Given that $P(X=1) = P(X=2)$,we have:
$\frac{\lambda^1 e^{-\lambda}}{1!} = \frac{\lambda^2 e^{-\lambda}}{2!}$
$\lambda = \frac{\lambda^2}{2}$
Since $\lambda \neq 0$,we divide by $\lambda$ to get $1 = \frac{\lambda}{2}$,which implies $\lambda = 2$.
Now,we calculate $P(X=5)$:
$P(X=5) = \frac{\lambda^5 e^{-\lambda}}{5!} = \frac{2^5 e^{-2}}{120}$
$P(X=5) = \frac{32 e^{-2}}{120} = \frac{4}{15} e^{-2}$.
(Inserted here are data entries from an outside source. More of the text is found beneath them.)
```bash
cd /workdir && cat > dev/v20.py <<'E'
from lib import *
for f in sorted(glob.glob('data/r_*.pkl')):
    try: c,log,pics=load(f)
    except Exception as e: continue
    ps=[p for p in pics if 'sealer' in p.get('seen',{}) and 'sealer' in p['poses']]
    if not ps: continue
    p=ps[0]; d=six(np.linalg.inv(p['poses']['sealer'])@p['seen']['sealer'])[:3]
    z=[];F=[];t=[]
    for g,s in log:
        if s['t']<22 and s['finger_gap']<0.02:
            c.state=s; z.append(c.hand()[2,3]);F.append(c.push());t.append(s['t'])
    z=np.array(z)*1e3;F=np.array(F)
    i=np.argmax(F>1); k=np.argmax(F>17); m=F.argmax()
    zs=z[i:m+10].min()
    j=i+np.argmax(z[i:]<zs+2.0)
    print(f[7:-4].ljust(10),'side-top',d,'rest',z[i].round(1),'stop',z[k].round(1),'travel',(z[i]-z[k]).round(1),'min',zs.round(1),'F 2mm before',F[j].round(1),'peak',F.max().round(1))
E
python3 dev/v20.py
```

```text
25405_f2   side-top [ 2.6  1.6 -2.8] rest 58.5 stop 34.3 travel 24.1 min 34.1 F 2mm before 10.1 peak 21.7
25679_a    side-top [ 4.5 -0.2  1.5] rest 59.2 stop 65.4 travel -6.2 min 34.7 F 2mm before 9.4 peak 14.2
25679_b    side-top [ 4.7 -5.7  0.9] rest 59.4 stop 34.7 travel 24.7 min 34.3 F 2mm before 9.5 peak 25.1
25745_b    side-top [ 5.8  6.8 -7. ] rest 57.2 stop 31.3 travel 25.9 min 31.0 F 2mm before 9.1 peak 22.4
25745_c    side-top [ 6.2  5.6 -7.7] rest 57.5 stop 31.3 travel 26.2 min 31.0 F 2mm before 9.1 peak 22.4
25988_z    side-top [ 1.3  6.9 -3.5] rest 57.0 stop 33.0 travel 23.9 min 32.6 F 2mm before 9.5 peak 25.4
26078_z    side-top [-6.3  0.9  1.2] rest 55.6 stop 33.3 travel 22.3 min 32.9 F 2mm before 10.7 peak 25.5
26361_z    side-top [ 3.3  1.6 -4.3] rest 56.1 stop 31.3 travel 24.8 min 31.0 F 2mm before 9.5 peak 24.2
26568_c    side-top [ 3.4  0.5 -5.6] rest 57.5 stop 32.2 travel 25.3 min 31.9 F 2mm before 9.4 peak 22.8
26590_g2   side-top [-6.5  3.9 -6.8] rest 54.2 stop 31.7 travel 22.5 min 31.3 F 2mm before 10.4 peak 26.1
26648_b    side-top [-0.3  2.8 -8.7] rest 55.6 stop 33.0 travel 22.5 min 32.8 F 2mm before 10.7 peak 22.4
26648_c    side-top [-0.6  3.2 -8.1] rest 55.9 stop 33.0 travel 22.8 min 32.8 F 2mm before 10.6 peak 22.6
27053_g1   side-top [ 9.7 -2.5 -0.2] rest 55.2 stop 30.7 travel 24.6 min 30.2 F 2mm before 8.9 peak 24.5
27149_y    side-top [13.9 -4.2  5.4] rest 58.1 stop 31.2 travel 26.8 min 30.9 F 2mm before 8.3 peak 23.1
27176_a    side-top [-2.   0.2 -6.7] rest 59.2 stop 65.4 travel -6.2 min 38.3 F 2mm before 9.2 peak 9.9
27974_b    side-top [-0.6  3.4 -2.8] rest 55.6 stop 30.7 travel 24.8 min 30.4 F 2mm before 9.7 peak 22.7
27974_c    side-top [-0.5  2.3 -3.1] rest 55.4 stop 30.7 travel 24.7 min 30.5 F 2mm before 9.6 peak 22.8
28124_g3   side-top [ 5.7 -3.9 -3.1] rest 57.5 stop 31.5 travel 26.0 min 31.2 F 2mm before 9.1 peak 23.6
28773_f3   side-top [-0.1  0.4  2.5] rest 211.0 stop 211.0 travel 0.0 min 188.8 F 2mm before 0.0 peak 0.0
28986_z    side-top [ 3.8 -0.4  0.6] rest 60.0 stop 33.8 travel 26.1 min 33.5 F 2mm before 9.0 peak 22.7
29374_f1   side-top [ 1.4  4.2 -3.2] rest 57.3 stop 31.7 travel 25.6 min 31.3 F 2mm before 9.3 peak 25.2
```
(B) For a binomial distribution,the mean is given by $np = 2$ and the variance is given by $npq = 1$.
Dividing the variance by the mean,we get $q = \frac{npq}{np} = \frac{1}{2}$.
Since $p = 1 - q$,we have $p = 1 - \frac{1}{2} = \frac{1}{2}$.
Substituting $p = \frac{1}{2}$ into $np = 2$,we get $n(\frac{1}{2}) = 2$,which implies $n = 4$.
The probability mass function is $P(X = k) = \binom{n}{k} p^k q^{n-k}$.
We need to find $P(X \geq 1) = 1 - P(X = 0)$.
$P(X = 0) = \binom{4}{0} (\frac{1}{2})^0 (\frac{1}{2})^4 = 1 \times 1 \times \frac{1}{16} = \frac{1}{16}$.
Therefore,$P(X \geq 1) = 1 - \frac{1}{16} = \frac{15}{16}$.

(C) White tin,an allotropic form of tin,is an example of a tetragonal crystal system.
For a tetragonal system,the unit cell parameters are $a = b \neq c$ and $\alpha = \beta = \gamma = 90^{\circ}$.
The reasoning provided states $a=b=c$ and $\alpha=\beta=\gamma \neq 90^{\circ}$,which is incorrect.
Therefore,Assertion $(A)$ is true,but Reason $(R)$ is false.

(D) Given,the radius ratio of anion to cation $= 10 : 9.3$.
$\therefore$ The radius ratio of cation to anion $= 9.3 : 10 = 0.93$.
When the radius ratio of cation to anion lies between $0.732$ and $1.00$,the coordination number is $8$.
Thus,the coordination number of the cation in the crystal is $8$.